Decedent died October 24, 1930, His will was admitted to probate November 24, 1930, and letters testamentary were issued on November 25, 1930, to a son and daughter of deceased and to an executive of a bank in which deceased carried his account. The son and daughter are sole residuary legatees. Their children are general legatees. Questions of priority are raised respecting the legacy to the widow of deceased and the legacies to the grandchildren of deceased. Concededly there is no value now in the residuary legacy. Concededly all of the criticised acts or defaults of the executors in failing to liquidate the securities were performed with the knowledge and approval and co-operation of all three executors. The question involved is whether there shall be a surcharge of the executors in a sum sufficient, with the assets on hand, to pay the remaining expenses of administration and the balance due on all general legacies. The funeral expenses and the debts have been paid.

As of the date of death, the estate was appraised at a gross sum of $461,465.36. The general legacies total $144,000. The funeral expenses were $3,787.67 and the debts $114,860.24. The administration expenses and taxes so far scheduled amount to $13,319.06. The large difference remaining shows that there was a very substantial residuary estate on the basis of the values existing at the time of deceased’s death.

At his death deceased owed to the bank whose official is named executor a substantial amount of money on a note secured by collateral. In the late winter and early spring of 1931 the commercial department of the bank in question insisted upon payment of that loan and in consequence securities of the estate were sold in an amount sufficient to pay it as well as to provide for other [95]*95needs. These securities were liquidated at values averaging about fifteen per cent below those existent on the day of death of deceased. It is undisputed that as of that period the remaining securities in the estate could have been liquidated at values which would show gains in part and losses in part and would have assured full payment of the general legacies and have left a substantial residuary.
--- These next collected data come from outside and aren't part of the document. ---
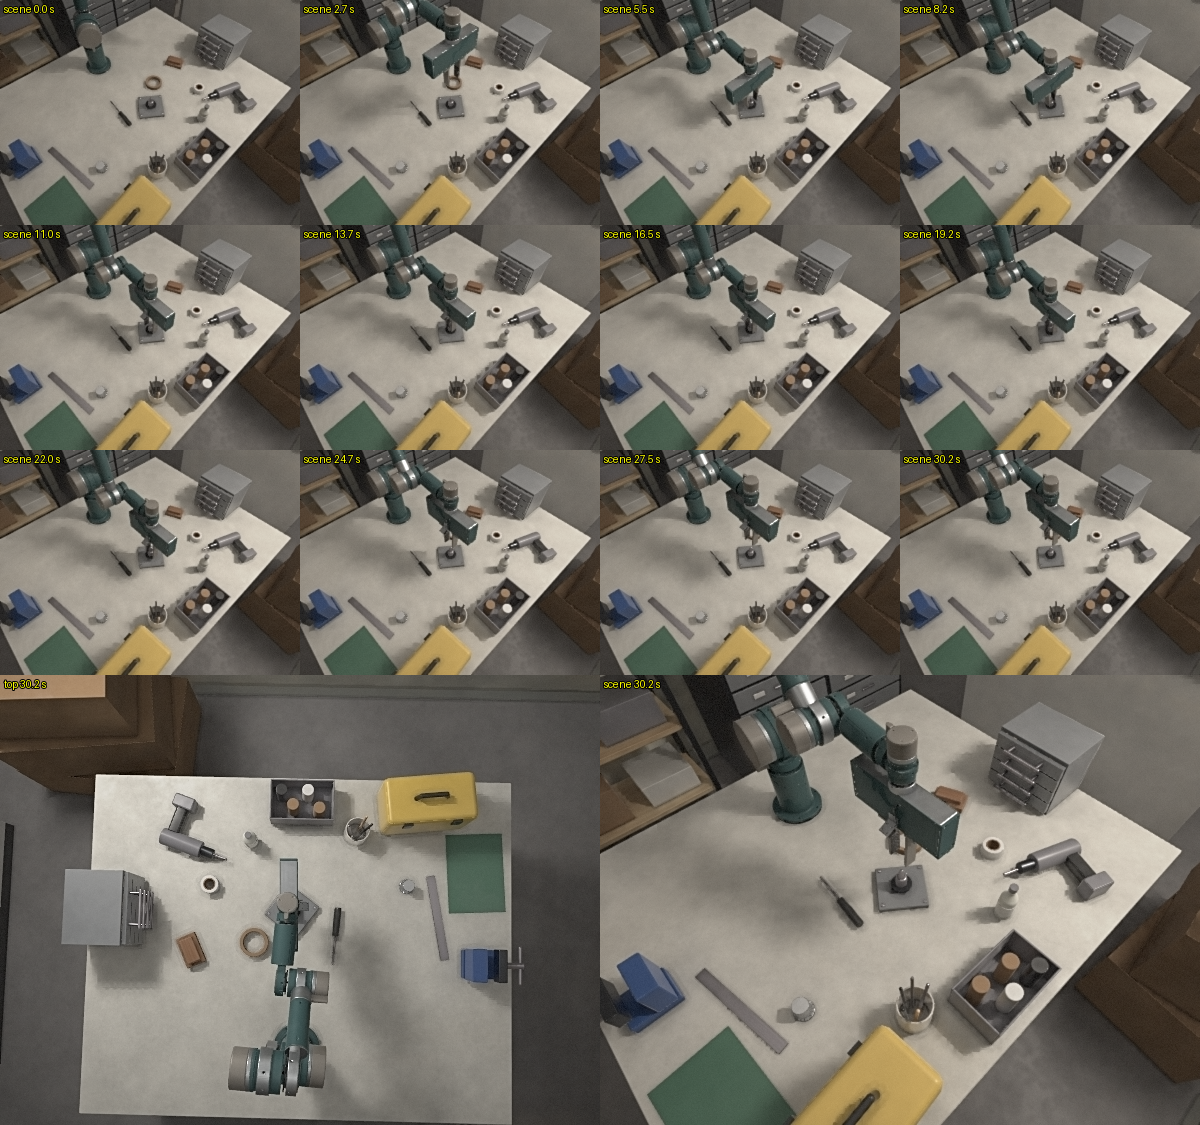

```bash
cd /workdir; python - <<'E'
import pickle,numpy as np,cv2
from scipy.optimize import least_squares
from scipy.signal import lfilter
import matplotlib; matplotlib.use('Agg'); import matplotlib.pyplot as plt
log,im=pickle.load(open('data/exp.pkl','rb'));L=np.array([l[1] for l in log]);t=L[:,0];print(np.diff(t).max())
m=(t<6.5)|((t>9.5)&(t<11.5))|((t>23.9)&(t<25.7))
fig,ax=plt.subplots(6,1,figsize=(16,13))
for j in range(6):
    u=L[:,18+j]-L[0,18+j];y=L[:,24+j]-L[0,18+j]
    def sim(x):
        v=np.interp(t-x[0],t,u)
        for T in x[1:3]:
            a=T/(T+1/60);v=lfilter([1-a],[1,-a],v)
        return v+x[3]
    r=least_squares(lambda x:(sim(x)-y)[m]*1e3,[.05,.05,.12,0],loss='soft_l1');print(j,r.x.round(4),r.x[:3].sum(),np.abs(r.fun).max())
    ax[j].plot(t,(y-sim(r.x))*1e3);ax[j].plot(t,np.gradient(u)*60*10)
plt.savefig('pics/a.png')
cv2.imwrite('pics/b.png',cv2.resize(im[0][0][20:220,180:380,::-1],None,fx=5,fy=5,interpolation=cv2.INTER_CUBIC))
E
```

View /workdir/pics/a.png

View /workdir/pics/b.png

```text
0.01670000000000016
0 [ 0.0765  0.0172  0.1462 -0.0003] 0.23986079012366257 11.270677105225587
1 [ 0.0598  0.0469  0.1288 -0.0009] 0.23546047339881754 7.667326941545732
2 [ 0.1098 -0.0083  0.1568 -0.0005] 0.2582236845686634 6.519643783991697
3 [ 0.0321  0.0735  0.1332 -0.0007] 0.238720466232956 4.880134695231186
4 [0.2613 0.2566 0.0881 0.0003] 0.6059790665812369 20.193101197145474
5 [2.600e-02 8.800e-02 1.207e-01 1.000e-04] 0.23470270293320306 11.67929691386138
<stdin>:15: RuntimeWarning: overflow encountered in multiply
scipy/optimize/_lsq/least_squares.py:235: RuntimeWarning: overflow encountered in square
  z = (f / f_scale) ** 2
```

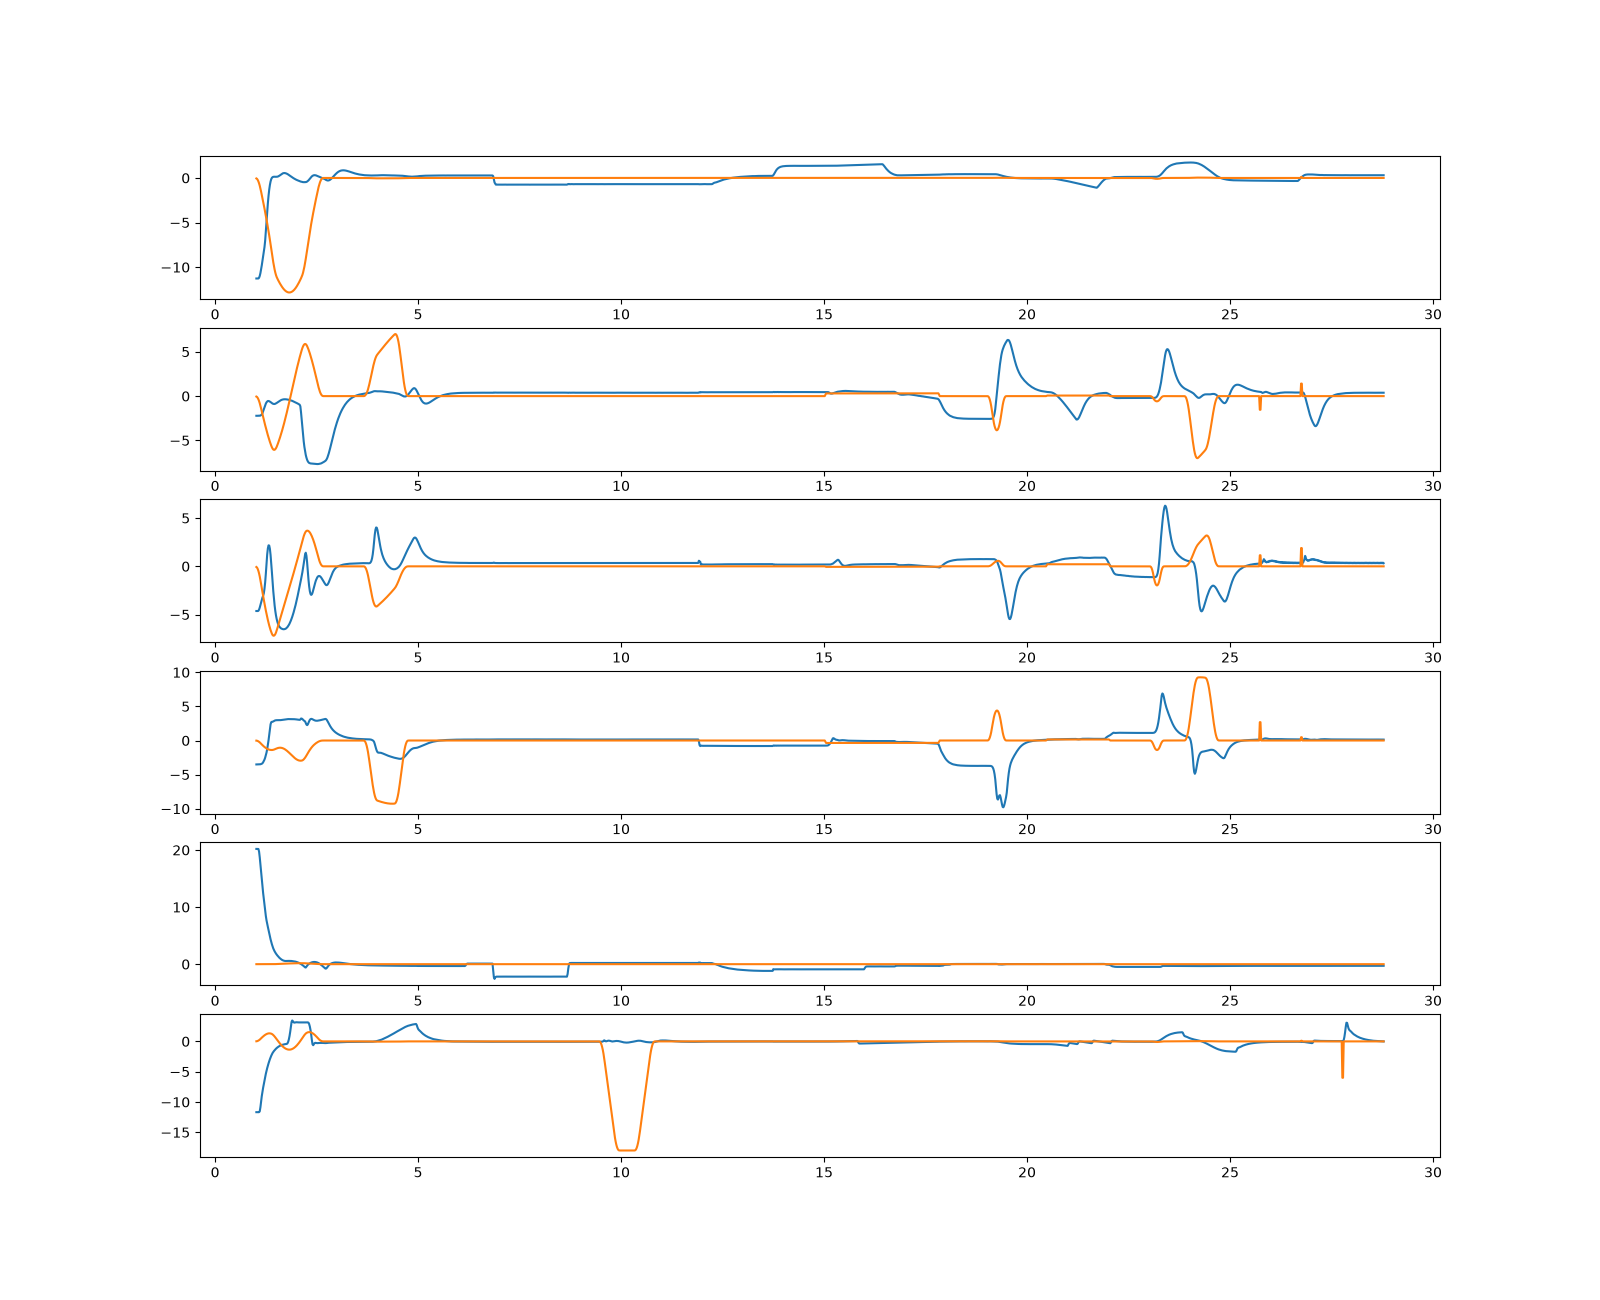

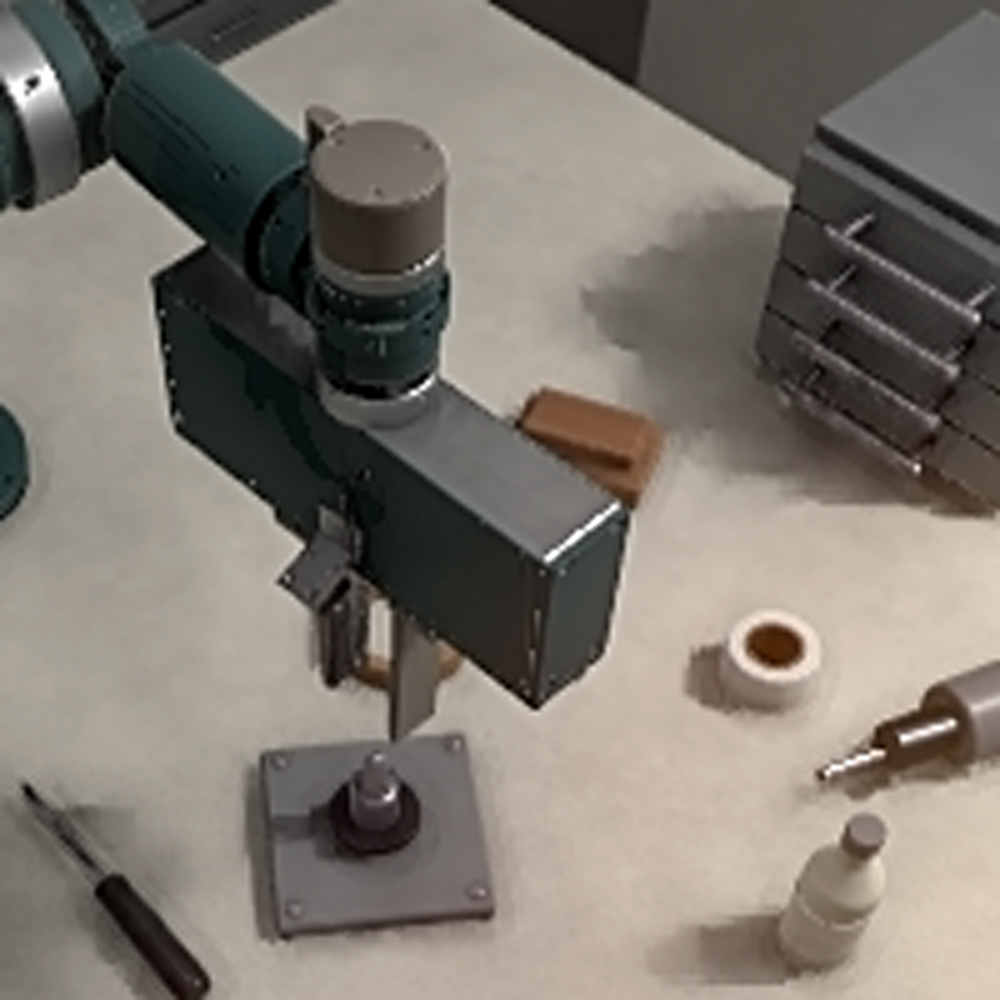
Deceased in his lifetime accumulated his fortune in the florist business and after having retired from if still continued to be interested, though not financially, in the conduct of the business by his successor, his son. Under the son’s management the business did not prosper and the record indicates that about June in each year deceased, in support of the good name of the business which he had built up, loaned to his son sufficient money to pay the debts of the business and to furnish capital for the fall business, taking a note for the amount advanced. The record indicates that about holiday time in each year deceased canceled the note taken in the preceding summer and thereby made a gift of the loan to bis son. Deceased had a home in Germany to which he went every summer time. He died there in October, 1930. The advance made to his son in June of that year was $30,000 and when deceased died a note in that amount signed by the executor-son constituted part of the assets of the estate. Apparently the son was in difficulties or apprehended that he would soon be in difficulties in January, 1931, and the executors then took what purported to be an assignment of the son’s interest as residuary legatee to secure the estate for the payment by the son of this $30,000 obligation. They took no other steps to collect it. By reason of the shrinkage in the securities of the estate the son’s interest in the assets has disappeared and the executors concede that the claim on the note is uncollectible at this time. The instrument of assignment extended for a period of thirty days the obligation of the executor-son to pay his note. At the end of that period nothing more was done. It is now suggested that the assignment was not what it purported to be (a genuine procedure for securing payment to the estate of the amount due it) but was a method of covering up the son-executor’s property to avoid seizure by his other creditors. The executors appear to have gone through this procedure on the assumption that it had some legal effect though the son’s debt to the estate was a charge against his interest irrespective the assignment. (Smith v. Kearney, 2 Barb. Ch. 533.) Wholly apart from the legal effect of the taking of the assignment the incident has value in exhibiting the motives which actuated the executors generally in the handling of their trust.

[96]*96The executors caused to be published a notice to creditors to present claims. The time for such presentation expired in June, 1931.

The will contains a specific devise to deceased’s widow of deceased’s home in Germany and a specific legacy to her of the personal property therein. There was controversy with the German taxing authorities respecting the place of residence of deceased and that government indicated ,an intention to assert a right to tax the entire property of deceased for death duties irrespective its location. Concededly no other property was within the territorial jurisdiction of the German government except the real estate and the personalty specifically devised and bequeathed respectively to deceased’s widow. No real contention is advanced by the executors that the property in their hands in this country could have been seized for any such tax no matter what finding of residence the German government might have made. There is some proof by an expert in German law that any beneficiary of the estate might (if actually found within German boundaries) be subject to an action by the taxing authorities of that government to collect any tax imposed upon the general estate on a finding of German residence or German citizenship of deceased and that such beneficiary would be com-pellable to respond in such action up to the amount actually received by the beneficiary from the estate whether out of property in Germany or elsewhere. Apparently considerable time was taken to determine the German tax. It eventually was adjusted at about $1,100, with added cost of counsel fees of about $1,200.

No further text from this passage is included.